Louis Houdart, ceo of branding consultancy Creative Capital China, was still reeling from the “incredibly offensive message if written by [Gabbana],” and by the ad campaign, but also believes things will improve. “”It will hurt Dolce & Gabbana, and they deserve to be hurt. On a more business point of view, things should calm down and consumers will be back. If they are cash-rich and well-managed they should be able to go through it. Regarding consumers coming back — consumers in general tend to have a short-term memory.”
Paraphrasing Andy Warhol’s “15-minutes of fame” phrase, Houdart said, “We could now say that from now on every brand in today’s world, everyone, can be a public enemy for 15 minutes — or more.”
Addressing the KOLs issue, Houdart said they and celebrities are required by the government to act as role models, citing as an example how Fan Bingbing was reprimanded for her tax issues and had to post some nationalistic content on her social channels after she came out of hiding. For this reason, “for KOL and celebrities, it will take longer, I would think. KOL are really public figures in many different ways, and in China, they are also requested to be role models.”
Grace Chen, designer of her own brand, said she did not think the Chinese will forget about what happened but contended that they “are also very forgiving and open-minded. Anything can happen here.”
Alessandro Maria Ferreri, ceo and owner of The Style Gate consulting firm, also believes “fashion has a short memory” and, remarking on how most retailers and competing brands remained silent on the issue, he expects that, “once the storm has passed, people will be thinking about the new season.”
Ferrari noted that the group employs more than 3,000 people, and it is one of the first 10 largest Italian luxury groups in terms of sales, which at the end of March 2018 totaled 1.29 billion euros, with 25 percent coming from the Asia Pacific region. Showing “some support” to help Italian craftsmanship and value would be fair now, he said. To this end, he appreciated how Rinascente “did not cave in to sensationalism, despite the fact that Chinese tourists are important” for the retailer.

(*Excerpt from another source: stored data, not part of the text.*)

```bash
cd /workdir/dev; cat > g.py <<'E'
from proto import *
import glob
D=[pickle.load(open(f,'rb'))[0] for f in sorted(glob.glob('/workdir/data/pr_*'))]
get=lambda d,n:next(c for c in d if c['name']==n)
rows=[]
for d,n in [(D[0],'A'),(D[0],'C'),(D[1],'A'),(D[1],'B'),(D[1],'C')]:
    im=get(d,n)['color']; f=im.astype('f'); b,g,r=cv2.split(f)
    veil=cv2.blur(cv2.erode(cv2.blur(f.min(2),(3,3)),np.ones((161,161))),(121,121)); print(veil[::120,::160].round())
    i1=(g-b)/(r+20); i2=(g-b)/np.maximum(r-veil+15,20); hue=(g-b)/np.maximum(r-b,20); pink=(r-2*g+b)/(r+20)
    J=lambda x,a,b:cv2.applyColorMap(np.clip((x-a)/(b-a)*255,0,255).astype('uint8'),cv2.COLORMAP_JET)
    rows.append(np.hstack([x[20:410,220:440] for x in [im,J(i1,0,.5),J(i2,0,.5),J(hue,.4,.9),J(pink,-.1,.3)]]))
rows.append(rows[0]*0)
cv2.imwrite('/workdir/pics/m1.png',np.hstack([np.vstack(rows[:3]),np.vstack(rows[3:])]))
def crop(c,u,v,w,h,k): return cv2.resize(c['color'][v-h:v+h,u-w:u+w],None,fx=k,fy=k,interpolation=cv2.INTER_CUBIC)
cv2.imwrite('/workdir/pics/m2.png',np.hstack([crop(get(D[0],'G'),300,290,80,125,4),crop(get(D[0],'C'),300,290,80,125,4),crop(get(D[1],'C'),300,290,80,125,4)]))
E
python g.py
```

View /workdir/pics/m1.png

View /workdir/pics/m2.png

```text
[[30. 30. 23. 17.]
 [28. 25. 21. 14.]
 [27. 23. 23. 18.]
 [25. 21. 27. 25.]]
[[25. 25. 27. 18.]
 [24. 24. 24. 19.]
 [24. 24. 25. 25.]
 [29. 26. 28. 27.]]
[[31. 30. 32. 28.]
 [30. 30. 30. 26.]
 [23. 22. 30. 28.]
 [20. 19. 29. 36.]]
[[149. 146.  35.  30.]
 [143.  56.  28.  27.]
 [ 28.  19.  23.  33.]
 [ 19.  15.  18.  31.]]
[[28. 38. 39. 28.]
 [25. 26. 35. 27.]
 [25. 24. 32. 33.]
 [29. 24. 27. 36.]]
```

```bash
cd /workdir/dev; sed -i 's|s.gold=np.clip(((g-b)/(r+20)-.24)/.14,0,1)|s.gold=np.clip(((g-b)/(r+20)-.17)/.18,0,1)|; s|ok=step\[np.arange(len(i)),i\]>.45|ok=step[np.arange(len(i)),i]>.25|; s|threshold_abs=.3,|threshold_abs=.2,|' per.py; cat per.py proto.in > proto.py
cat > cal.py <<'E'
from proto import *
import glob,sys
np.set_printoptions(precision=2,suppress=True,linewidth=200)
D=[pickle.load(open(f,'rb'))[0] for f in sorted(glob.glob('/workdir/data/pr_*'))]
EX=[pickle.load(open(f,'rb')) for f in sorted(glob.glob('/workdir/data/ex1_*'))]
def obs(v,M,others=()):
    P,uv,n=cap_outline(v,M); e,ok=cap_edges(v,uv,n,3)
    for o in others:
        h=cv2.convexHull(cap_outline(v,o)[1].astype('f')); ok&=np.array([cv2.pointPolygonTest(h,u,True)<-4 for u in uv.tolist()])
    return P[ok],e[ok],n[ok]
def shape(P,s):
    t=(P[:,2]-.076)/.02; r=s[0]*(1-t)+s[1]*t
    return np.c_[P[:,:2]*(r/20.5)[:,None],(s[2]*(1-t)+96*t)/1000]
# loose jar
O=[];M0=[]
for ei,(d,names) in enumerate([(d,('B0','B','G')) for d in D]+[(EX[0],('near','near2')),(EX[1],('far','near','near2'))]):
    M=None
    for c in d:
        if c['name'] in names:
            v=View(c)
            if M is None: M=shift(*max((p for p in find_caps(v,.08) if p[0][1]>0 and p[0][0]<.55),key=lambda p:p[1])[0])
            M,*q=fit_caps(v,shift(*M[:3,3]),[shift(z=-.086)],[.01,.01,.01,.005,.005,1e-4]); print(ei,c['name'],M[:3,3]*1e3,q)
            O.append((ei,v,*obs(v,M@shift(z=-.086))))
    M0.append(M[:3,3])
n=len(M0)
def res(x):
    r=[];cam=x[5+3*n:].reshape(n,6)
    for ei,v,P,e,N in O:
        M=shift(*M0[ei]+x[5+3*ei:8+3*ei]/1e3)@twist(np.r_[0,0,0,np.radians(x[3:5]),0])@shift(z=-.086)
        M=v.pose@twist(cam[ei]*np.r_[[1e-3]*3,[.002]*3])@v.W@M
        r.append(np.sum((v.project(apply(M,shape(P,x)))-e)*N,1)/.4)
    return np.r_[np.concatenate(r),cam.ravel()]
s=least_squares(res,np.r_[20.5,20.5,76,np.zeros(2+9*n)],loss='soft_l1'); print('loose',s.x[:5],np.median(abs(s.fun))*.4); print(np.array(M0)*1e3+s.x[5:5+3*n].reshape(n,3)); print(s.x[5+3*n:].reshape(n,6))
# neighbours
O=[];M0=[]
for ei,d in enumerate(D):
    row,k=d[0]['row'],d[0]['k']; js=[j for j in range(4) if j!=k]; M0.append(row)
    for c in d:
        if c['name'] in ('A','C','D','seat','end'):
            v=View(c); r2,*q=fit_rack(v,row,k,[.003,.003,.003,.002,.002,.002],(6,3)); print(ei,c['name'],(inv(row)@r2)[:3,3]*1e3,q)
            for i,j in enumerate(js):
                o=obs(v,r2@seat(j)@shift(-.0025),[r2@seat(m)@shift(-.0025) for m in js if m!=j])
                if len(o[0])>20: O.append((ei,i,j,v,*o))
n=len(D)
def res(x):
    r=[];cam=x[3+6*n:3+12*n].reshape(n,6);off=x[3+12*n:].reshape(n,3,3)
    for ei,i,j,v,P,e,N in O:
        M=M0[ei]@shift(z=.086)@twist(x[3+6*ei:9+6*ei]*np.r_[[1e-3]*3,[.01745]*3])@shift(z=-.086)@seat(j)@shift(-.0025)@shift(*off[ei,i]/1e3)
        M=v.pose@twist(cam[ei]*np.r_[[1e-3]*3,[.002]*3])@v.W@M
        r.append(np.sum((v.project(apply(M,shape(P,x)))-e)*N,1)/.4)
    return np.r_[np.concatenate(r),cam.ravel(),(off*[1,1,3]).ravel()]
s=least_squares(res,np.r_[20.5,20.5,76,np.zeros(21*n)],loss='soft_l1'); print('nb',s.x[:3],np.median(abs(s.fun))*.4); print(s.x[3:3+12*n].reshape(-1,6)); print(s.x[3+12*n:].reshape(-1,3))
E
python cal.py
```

“They slipped, but they apologized and I am sure that they are picking up quickly, also in China, which is an important market for them.” He also noted that on Dolce & Gabbana’s web site, of the brand’s six foreign branches, two are in Asia, one in Shanghai and one in Beijing. Additionally, he observed that the group, according to its balance sheet, in the last fiscal year invested 12.8 million euros in the Asia-Pacific area, opening stores in Ningbo, Shenzhen, Chongqing and Guangzhou — all Chinese cities. “I think that relations with China will go back to normal because of the good job they are doing,” Ferrari concluded.